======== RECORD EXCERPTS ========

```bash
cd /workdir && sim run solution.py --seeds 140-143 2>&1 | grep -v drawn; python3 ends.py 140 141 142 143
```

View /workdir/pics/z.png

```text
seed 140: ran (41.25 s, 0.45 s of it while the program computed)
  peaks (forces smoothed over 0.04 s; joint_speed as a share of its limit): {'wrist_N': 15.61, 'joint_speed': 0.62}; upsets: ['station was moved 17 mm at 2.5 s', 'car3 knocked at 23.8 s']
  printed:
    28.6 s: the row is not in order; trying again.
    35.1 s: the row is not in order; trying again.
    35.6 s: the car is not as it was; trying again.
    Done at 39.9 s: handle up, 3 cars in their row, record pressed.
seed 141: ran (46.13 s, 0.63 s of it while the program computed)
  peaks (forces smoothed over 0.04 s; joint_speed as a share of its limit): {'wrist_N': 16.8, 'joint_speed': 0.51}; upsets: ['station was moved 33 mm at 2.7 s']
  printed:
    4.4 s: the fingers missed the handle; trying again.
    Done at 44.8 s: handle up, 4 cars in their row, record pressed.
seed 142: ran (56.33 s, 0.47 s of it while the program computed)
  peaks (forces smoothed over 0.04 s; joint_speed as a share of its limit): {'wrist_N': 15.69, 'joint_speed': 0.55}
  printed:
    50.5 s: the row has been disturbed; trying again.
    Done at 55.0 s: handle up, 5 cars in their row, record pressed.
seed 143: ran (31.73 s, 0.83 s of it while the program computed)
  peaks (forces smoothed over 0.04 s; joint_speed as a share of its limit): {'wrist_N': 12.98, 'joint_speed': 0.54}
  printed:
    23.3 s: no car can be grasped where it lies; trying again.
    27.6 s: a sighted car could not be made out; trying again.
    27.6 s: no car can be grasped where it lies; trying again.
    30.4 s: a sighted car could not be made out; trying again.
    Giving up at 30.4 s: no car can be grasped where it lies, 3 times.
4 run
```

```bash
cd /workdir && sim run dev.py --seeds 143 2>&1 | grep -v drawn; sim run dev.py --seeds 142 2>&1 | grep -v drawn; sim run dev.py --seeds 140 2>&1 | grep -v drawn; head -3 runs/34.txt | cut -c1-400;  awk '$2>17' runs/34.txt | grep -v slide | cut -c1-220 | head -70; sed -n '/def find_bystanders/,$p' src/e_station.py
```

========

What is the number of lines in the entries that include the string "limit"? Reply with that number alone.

4